Gov. Gary Herbert, who signed Ivory's bill into law, included a plug for the public land issue when he welcomed legislators to the ALEC conference on Wednesday.
"There's got to be an appropriate balance when it comes to our management of public lands," Herbert said.
Afterward, Ivory said he was approached by legislators from Nevada, Colorado, Arizona and Idaho who wanted to work with him on the issue in their states.
Maryann Martindale, executive director of the Alliance For A Better Utah, which has criticized ALEC's cozy relationships between legislators and corporate lobbyists, said that it makes sense that a bill like Ivory's would find a friendly reception.
"Who's going to profit but these corporations that are at ALEC?" she said. "Of course this is who he's going to pitch it to. This is a warm, friendly audience for this idea because they're the corporations that are going to profit from it … these oil and gas companies and private developers."
And Scott Groene, executive director of the Southern Utah Wilderness Alliance, said that Herbert has tried to get other governors to follow Utah's lead and they have refused.
"In fact, the governor of Arizona vetoed it because of the uncertainty it created," he said. "Other governors are unwilling to put their tax dollars at risk to satisfy a small handful of anti-federal constituents. Other states will not follow that radical action or spend their tax dollars on something so foolish."
Three years ago, Rep. Chris Herrod, R-Provo, brought legislation to ALEC that he had successfully passed in Utah, proclaiming the state's power to exercise eminent domain, seizing federal land in the state. Herrod's bill got a favorable reception and was adopted as ALEC model legislation.
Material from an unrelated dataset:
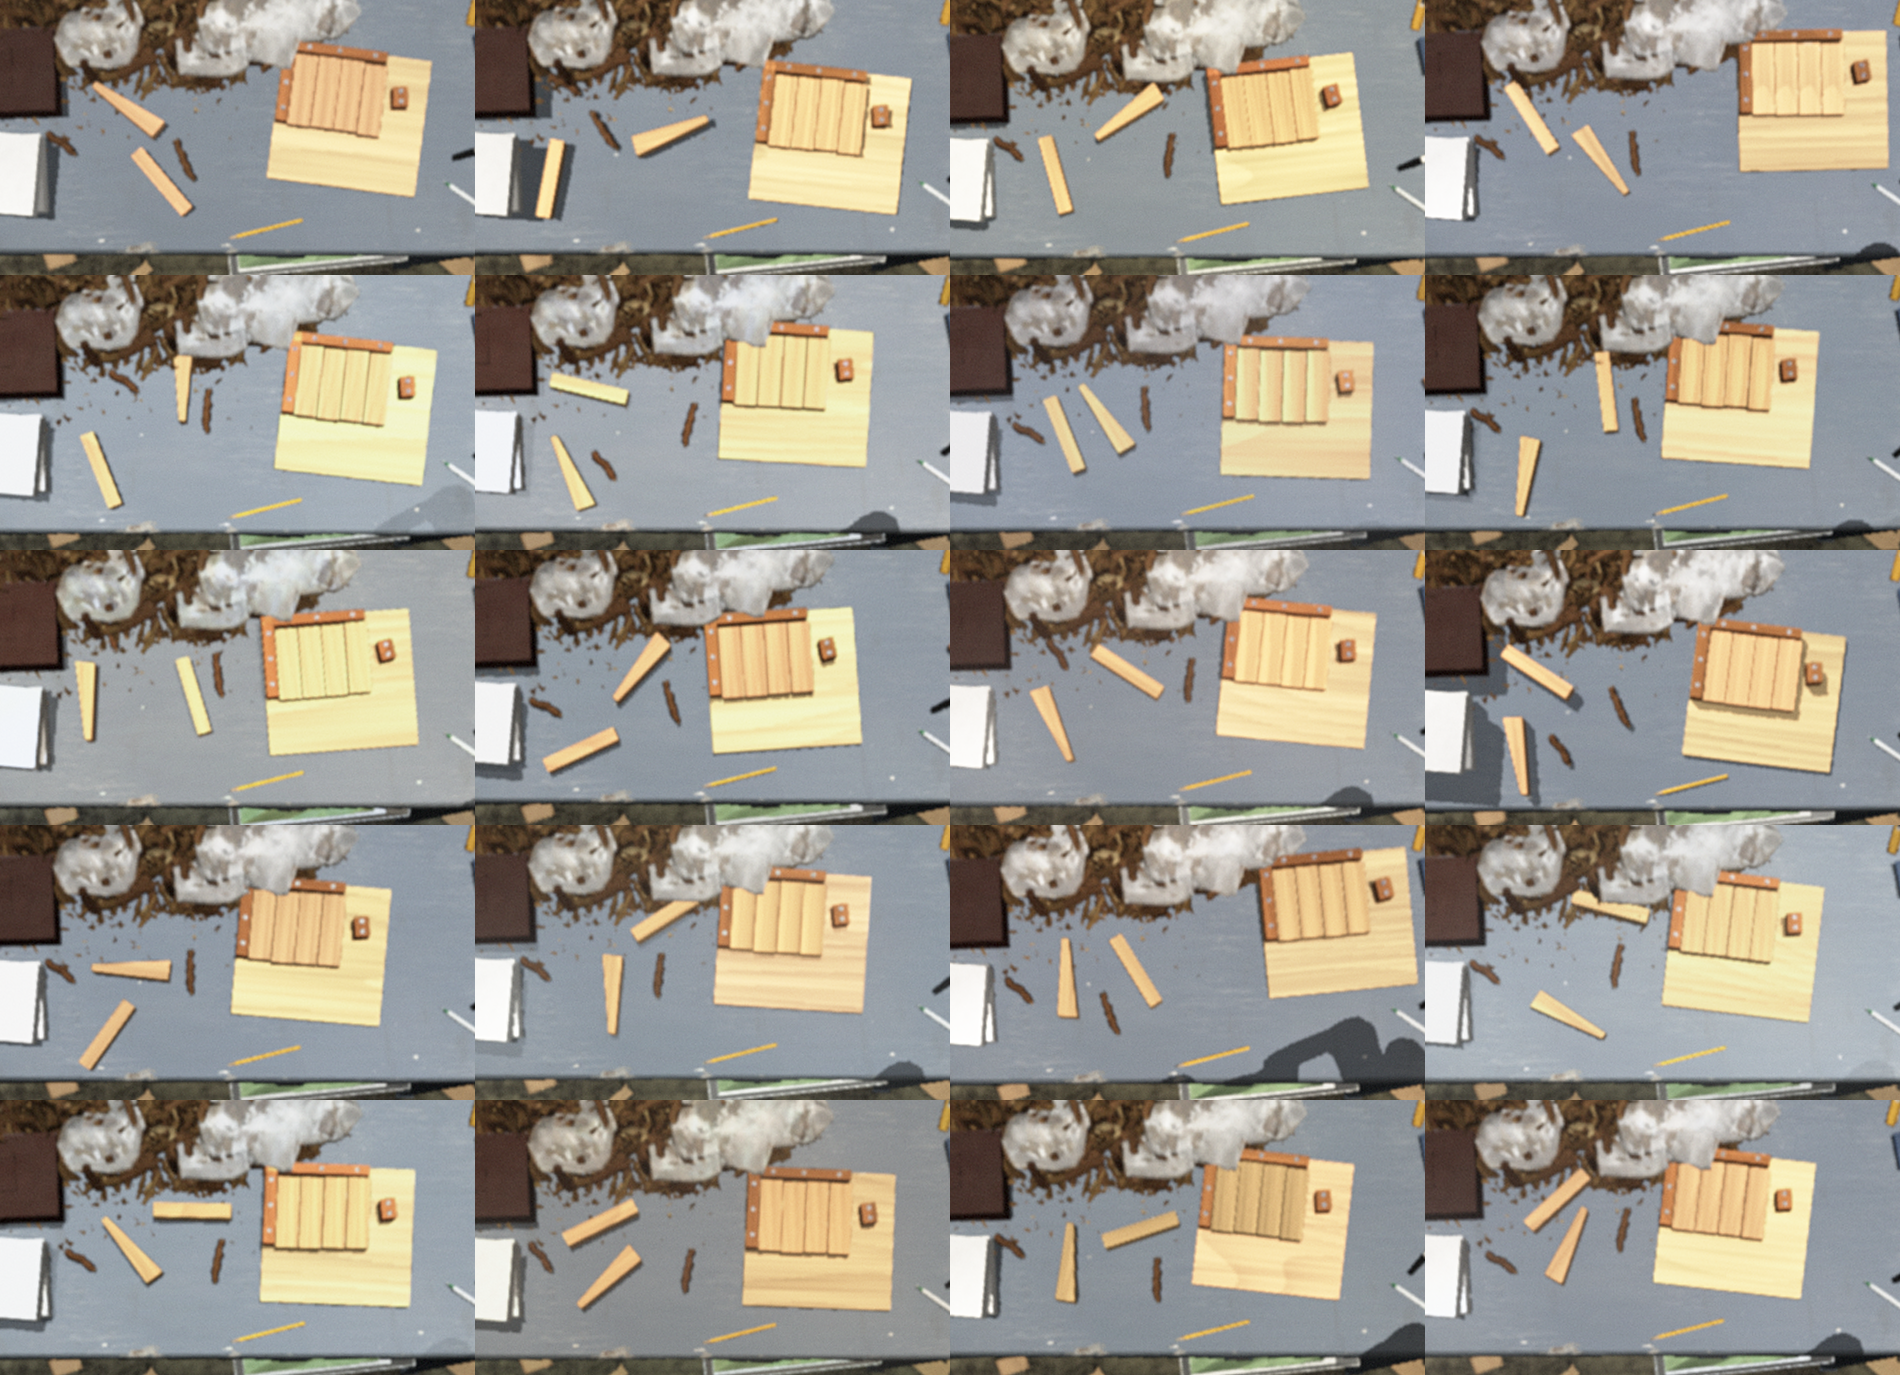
"I knew it was the right place because it's a federalism issue. It's about state rights and the proper balance," Herrod said. "I think Utah in a sense has led [the lands issue]," but ALEC has provided a favorable reception for the bills.
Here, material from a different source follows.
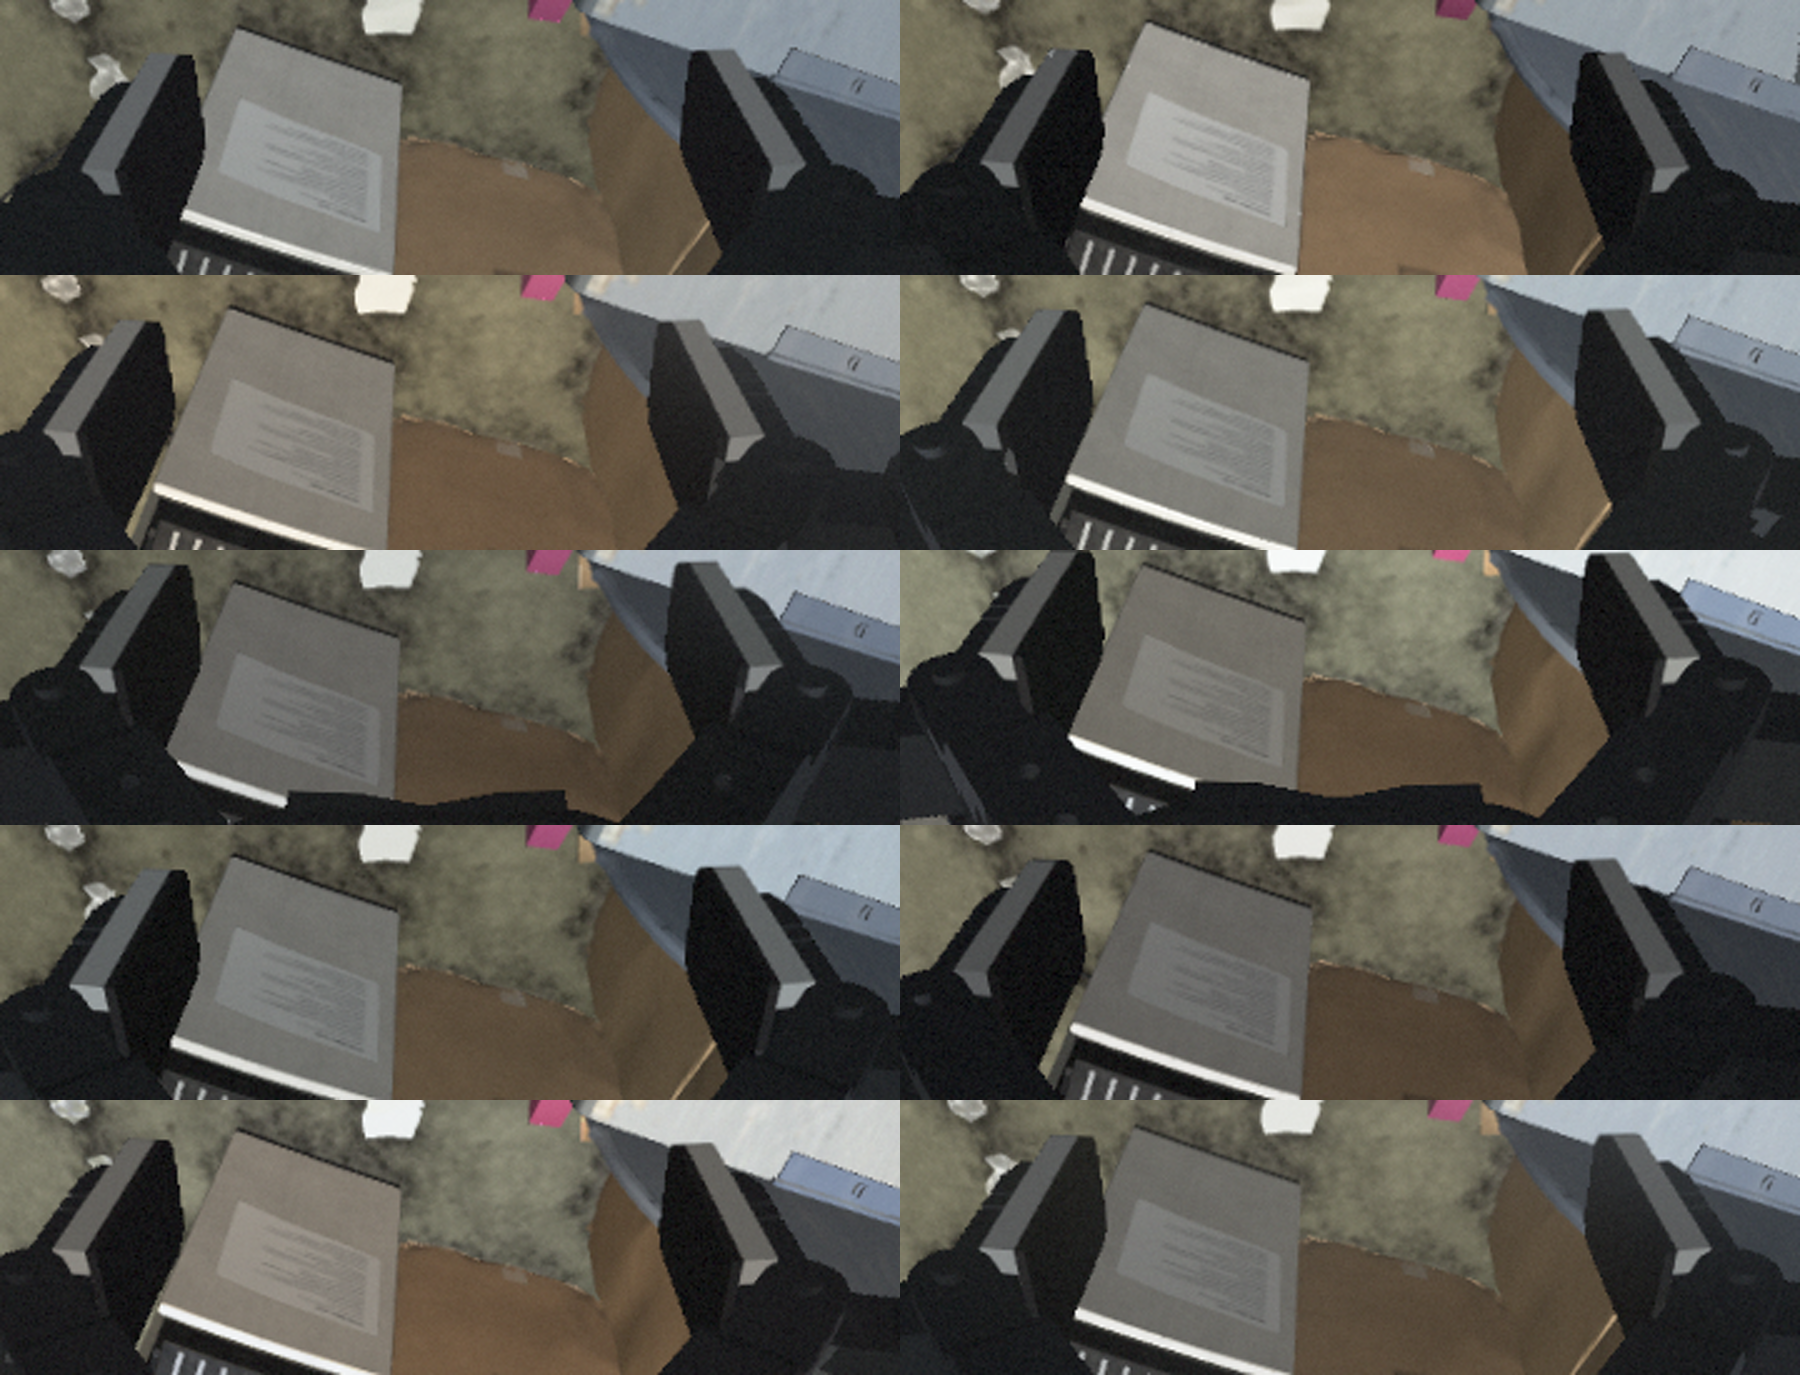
Sen. Wayne Niederhauser, R-Sandy, said it's valuable for Utah lawmakers to bring their proposals to ALEC and hear feedback from think tanks that are members of the group and legislators from other states. And building coalitions with neighboring lawmakers is essential if Utah hopes to prevail in its federal land battle.
"It's great for us to try it out, but Utah's not going to get traction alone. We have to get Colorado and Arizona and Nevada and Idaho to join us."
It's not just Utah's public land issues that find a warm reception at ALEC. The organization's federalism task force also adopted model legislation on Thursday patterned after Utah's Legal Tender Act, which seeks to enable gold and silver coins to be used in business transactions.
Larry Hilton, a leader in Utah's gold movement, said ALEC's action is an important step toward helping states exercise their constitutional role in setting monetary policy.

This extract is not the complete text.